Cricket cakes and grasshopper delight: new African cookbooks showcase recipes with insects

Stink bugs

Photo: Eugene Ncube, Chinhoyi University of Technology (private consultation)

Two new cookbooks– Secrets of African Edible Insect Cookery and Les Délices de Mikese (“Mikese’s Delicacies”), written by authors from Zimbabwe and the Democratic Republic of Congo, integrate traditional African culinary knowledge of cooking with insects into contemporary recipes.

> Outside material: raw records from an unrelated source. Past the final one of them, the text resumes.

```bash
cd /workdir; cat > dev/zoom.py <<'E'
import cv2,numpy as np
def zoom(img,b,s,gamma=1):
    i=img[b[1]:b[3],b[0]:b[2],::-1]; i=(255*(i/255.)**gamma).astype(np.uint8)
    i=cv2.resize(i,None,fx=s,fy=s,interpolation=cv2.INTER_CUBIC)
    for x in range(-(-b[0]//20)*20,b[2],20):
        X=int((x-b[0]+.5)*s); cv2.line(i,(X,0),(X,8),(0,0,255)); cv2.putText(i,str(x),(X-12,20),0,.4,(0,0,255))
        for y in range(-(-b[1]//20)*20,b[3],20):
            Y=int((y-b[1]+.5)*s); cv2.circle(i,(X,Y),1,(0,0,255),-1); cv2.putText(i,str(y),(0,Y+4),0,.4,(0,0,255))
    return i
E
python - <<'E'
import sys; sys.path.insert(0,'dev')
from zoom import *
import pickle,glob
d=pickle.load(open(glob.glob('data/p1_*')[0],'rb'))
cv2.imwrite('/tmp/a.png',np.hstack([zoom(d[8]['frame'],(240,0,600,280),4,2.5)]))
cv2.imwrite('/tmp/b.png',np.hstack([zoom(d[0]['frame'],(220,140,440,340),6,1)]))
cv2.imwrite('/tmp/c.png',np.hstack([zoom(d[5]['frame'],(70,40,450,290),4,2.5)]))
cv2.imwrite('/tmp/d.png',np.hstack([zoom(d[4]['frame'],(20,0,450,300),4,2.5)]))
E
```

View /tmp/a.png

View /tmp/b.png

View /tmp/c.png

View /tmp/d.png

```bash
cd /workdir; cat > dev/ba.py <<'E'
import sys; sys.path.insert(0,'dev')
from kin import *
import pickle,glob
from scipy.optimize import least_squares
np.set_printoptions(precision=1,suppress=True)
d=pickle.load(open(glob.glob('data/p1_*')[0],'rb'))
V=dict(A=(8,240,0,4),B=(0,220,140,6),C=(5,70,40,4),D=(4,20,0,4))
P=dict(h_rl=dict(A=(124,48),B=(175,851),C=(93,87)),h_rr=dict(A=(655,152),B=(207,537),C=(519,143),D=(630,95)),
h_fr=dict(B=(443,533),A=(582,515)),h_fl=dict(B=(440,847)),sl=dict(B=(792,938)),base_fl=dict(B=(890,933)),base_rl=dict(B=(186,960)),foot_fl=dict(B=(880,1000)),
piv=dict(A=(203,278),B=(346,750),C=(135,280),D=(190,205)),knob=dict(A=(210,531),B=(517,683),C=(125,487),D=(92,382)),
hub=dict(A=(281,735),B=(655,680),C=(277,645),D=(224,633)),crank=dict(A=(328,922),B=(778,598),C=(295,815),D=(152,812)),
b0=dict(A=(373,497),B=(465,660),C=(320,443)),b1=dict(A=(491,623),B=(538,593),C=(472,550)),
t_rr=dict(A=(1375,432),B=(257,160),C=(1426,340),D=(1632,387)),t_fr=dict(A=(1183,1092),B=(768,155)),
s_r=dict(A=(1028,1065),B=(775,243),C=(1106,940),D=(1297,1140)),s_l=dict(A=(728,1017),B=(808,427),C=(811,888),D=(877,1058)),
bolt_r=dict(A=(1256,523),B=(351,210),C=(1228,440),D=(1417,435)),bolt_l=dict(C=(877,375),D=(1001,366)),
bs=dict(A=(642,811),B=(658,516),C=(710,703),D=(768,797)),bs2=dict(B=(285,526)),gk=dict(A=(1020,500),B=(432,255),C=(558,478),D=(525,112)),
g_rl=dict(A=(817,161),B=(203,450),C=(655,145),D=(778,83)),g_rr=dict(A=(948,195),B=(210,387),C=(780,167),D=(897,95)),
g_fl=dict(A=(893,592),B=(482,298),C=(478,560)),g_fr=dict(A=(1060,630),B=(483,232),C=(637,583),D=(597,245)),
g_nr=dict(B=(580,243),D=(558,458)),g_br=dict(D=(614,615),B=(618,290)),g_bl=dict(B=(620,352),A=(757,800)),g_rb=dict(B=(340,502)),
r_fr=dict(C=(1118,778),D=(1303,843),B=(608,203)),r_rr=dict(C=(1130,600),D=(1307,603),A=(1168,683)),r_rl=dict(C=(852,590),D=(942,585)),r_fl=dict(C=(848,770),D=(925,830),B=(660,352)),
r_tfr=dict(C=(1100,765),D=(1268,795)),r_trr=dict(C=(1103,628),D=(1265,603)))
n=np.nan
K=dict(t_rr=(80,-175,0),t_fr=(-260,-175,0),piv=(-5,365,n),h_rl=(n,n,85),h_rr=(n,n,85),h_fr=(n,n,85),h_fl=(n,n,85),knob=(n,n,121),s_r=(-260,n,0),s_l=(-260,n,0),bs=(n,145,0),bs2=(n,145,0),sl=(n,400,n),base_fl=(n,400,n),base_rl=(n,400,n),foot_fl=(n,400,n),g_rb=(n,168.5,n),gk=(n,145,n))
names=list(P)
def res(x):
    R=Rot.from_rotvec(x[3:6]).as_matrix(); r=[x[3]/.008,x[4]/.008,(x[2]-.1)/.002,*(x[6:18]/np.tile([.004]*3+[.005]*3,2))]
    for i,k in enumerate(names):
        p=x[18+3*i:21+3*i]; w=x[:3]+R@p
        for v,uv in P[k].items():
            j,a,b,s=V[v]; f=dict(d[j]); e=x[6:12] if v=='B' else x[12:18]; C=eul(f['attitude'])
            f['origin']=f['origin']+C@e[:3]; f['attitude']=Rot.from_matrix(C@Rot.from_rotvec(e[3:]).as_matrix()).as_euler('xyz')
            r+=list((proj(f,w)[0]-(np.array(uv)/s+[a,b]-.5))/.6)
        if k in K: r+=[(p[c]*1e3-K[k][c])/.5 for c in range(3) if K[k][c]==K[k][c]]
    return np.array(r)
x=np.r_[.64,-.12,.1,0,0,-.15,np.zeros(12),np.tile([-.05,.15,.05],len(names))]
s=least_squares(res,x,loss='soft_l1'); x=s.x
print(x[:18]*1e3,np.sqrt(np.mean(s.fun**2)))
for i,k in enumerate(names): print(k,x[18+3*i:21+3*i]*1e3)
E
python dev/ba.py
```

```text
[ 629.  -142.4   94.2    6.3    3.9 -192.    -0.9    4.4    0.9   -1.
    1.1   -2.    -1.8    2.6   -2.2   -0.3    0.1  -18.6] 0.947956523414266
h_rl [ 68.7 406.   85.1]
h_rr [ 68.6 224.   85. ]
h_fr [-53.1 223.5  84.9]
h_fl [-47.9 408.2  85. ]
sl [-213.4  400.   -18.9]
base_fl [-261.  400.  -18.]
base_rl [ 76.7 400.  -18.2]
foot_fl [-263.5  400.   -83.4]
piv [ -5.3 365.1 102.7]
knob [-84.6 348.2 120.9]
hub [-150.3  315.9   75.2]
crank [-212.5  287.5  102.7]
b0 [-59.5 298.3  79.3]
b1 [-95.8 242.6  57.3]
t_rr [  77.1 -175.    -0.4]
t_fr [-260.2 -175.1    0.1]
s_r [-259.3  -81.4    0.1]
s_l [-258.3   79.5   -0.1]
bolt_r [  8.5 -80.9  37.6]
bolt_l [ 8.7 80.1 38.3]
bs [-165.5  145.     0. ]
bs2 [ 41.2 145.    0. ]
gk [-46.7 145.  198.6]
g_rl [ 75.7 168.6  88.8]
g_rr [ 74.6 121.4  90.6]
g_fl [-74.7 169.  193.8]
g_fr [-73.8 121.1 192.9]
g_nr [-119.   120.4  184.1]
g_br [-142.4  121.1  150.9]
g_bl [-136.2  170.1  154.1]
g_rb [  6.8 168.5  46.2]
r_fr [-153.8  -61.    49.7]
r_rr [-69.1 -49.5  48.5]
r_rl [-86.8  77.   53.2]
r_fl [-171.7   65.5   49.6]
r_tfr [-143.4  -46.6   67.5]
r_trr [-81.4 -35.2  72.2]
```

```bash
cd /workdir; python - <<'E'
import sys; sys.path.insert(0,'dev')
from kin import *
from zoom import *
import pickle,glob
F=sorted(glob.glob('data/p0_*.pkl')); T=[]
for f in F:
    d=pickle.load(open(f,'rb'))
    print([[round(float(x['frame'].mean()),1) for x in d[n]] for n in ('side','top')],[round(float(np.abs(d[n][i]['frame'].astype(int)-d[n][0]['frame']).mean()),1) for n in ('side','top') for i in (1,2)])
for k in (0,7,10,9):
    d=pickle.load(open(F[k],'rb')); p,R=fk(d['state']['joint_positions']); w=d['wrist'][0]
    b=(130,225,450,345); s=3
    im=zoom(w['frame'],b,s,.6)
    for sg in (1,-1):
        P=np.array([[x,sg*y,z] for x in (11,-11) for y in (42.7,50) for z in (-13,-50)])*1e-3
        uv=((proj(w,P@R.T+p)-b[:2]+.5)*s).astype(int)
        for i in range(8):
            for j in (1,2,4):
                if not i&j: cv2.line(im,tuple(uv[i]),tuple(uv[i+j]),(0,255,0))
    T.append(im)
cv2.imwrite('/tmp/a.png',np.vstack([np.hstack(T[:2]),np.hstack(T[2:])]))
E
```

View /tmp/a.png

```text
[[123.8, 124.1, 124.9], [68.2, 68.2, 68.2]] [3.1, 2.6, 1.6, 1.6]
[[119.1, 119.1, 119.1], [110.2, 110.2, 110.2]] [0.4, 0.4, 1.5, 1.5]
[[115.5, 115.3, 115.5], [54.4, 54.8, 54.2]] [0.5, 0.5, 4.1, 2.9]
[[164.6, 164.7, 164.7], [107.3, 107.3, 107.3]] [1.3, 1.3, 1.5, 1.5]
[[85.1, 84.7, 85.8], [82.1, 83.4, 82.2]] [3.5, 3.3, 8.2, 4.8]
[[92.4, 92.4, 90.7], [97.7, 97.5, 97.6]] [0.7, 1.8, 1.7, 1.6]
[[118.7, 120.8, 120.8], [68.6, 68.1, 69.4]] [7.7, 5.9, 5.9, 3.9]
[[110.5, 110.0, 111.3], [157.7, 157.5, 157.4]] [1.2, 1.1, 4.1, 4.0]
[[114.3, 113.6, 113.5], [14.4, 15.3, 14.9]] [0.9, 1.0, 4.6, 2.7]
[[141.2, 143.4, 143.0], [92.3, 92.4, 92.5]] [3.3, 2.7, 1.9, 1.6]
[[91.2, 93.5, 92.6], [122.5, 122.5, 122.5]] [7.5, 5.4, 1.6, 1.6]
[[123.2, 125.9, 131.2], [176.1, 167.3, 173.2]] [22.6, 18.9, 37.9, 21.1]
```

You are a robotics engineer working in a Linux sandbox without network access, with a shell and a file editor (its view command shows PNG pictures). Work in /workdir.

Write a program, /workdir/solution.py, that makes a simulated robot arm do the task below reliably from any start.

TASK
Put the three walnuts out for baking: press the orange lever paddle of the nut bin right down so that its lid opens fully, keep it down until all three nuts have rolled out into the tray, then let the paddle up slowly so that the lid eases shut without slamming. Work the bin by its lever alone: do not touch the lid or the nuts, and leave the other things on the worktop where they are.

The cookbooks are part of a wider effort to increase the consumption of insects in modern-day Africa. Here, such traditional culinary practices have decreased over time because they are seen as outdated and belonging to rural areas. The books also seek to showcase the potential Africa has in leading a more widespread consumption of insects. This is in response to the growing worldwide interest in using insects as a source of dietary protein.

“There is a need to renew the narrative surrounding insect consumption,”
-Dr. Robert Musundire

Trader at the edible insect market in Chinhoyi town, Zimbabwe

Photo: Robert Musundire, Chinhoyi University of Technology

Collaborations and project directions

The cookbooks were created through a collaborative effort involving the Stockholm Environment Institute (SEI) and African partners in academia and the private sector. The project, “Edible Insects for Food Security and Health – from Practice to Evidence and Policy Implications”, is part of the broader, ongoing AgriFoSe2030 programme, funded by the Swedish International Development Cooperation Agency (Sida). The project has an aim of improving livelihoods of small-scale rural farmers in sub-Saharan Africa by supporting their production and processing of edible insects.

Secrets of African Edible Insect Cookery emerged from a project partnership with Chinhoyi University of Technology in Zimbabwe. In Chinhoyi, this project has helped expand know-how and infrastructure of edible insect markets and value chains.

Les Délices de Mikese was an outcome of a collaboration focused on conveying valuable knowledge held by African women of edible insect cookery. The cookbook was developed through the combined efforts of the women’s organization, L’Association des Femmes d’Affaires du Congo, the Swedish University of Agricultural Sciences (SLU), and the sustainable development consultancy agency, BKind Konsult AB.